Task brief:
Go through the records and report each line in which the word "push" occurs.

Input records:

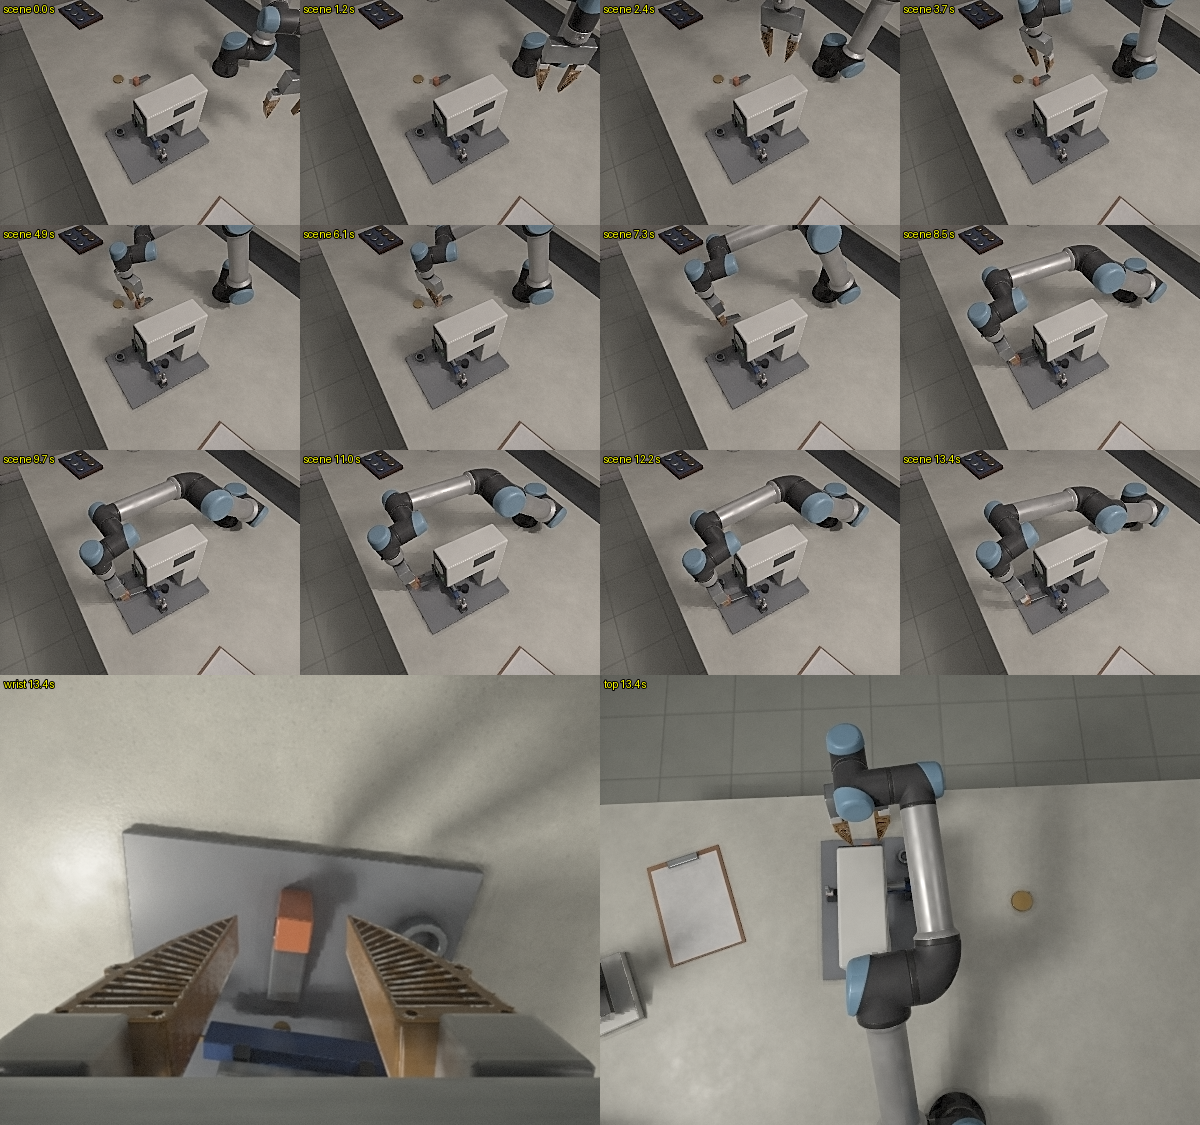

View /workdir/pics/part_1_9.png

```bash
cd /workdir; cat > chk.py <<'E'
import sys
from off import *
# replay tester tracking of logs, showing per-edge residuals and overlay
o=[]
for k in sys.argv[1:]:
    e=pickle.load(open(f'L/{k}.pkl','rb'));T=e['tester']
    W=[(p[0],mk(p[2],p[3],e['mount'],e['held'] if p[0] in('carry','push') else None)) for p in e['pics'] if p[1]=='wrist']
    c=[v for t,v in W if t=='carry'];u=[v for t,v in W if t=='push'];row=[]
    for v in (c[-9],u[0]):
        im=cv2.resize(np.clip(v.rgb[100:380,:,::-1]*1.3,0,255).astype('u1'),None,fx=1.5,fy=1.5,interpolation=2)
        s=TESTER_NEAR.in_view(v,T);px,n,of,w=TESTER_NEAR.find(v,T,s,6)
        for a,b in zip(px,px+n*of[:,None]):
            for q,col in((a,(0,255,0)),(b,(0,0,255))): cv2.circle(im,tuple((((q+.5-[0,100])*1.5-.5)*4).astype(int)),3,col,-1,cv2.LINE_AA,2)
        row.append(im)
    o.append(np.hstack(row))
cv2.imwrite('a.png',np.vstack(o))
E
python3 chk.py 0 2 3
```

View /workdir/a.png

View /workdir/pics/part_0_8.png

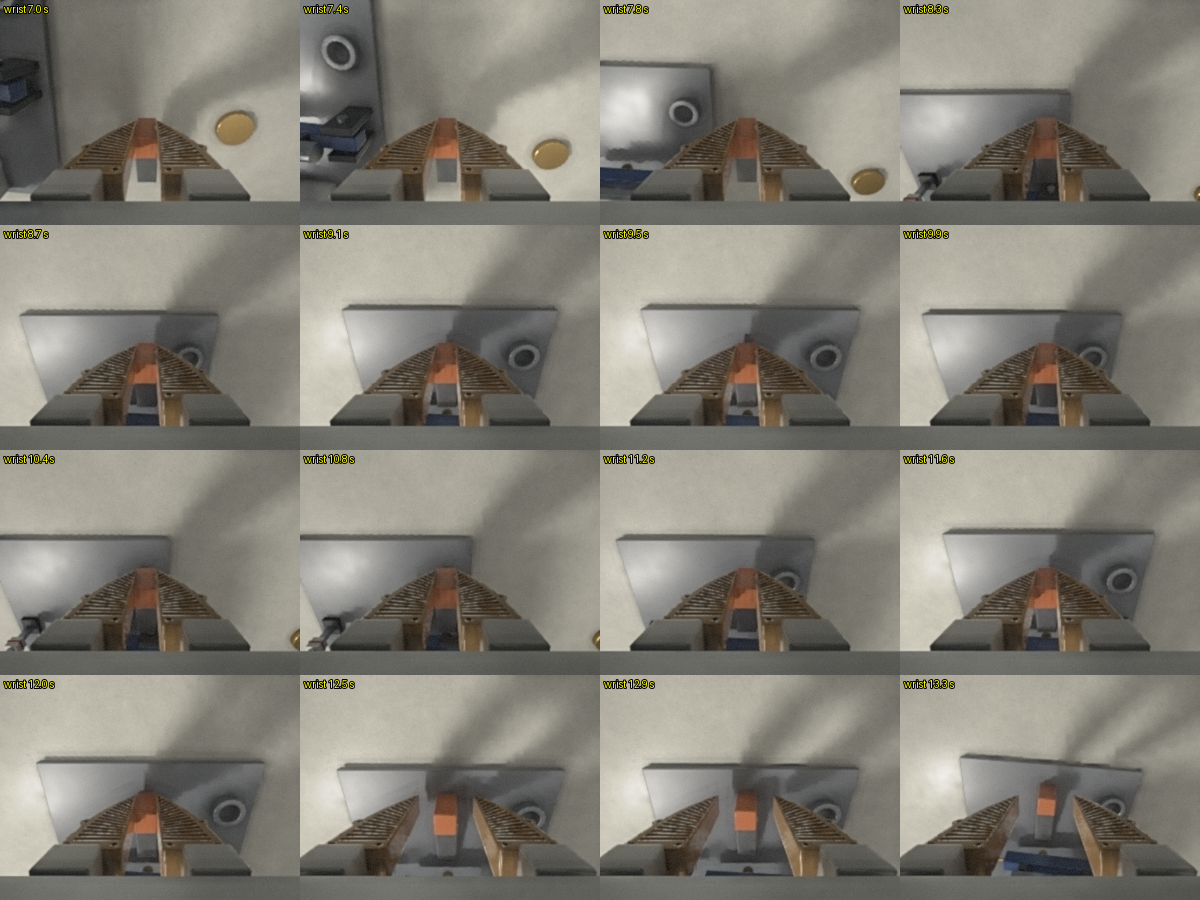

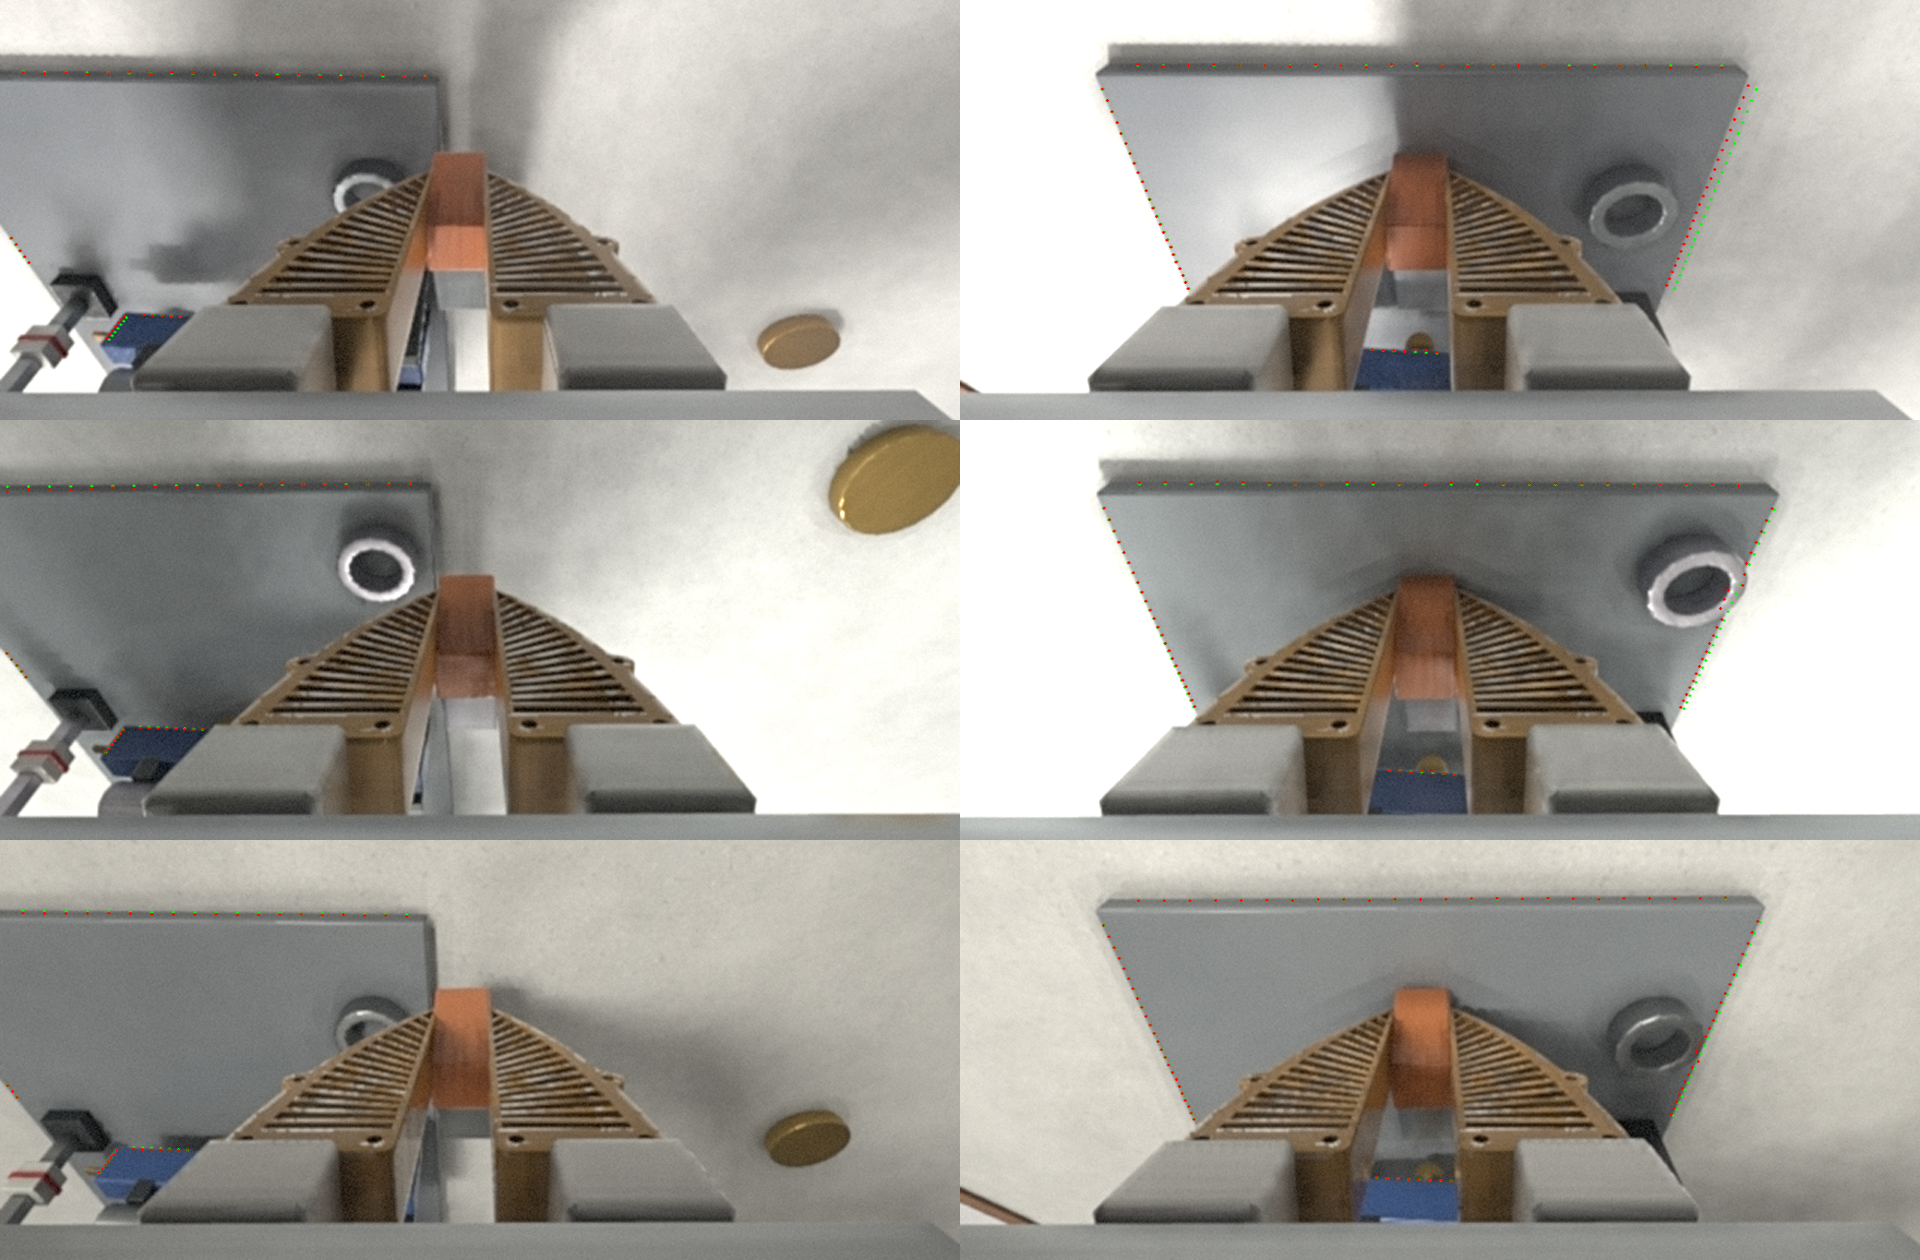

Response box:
    W=[(p[0],mk(p[2],p[3],e['mount'],e['held'] if p[0] in('carry','push') else None)) for p in e['pics'] if p[1]=='wrist']
    c=[v for t,v in W if t=='carry'];u=[v for t,v in W if t=='push'];row=[]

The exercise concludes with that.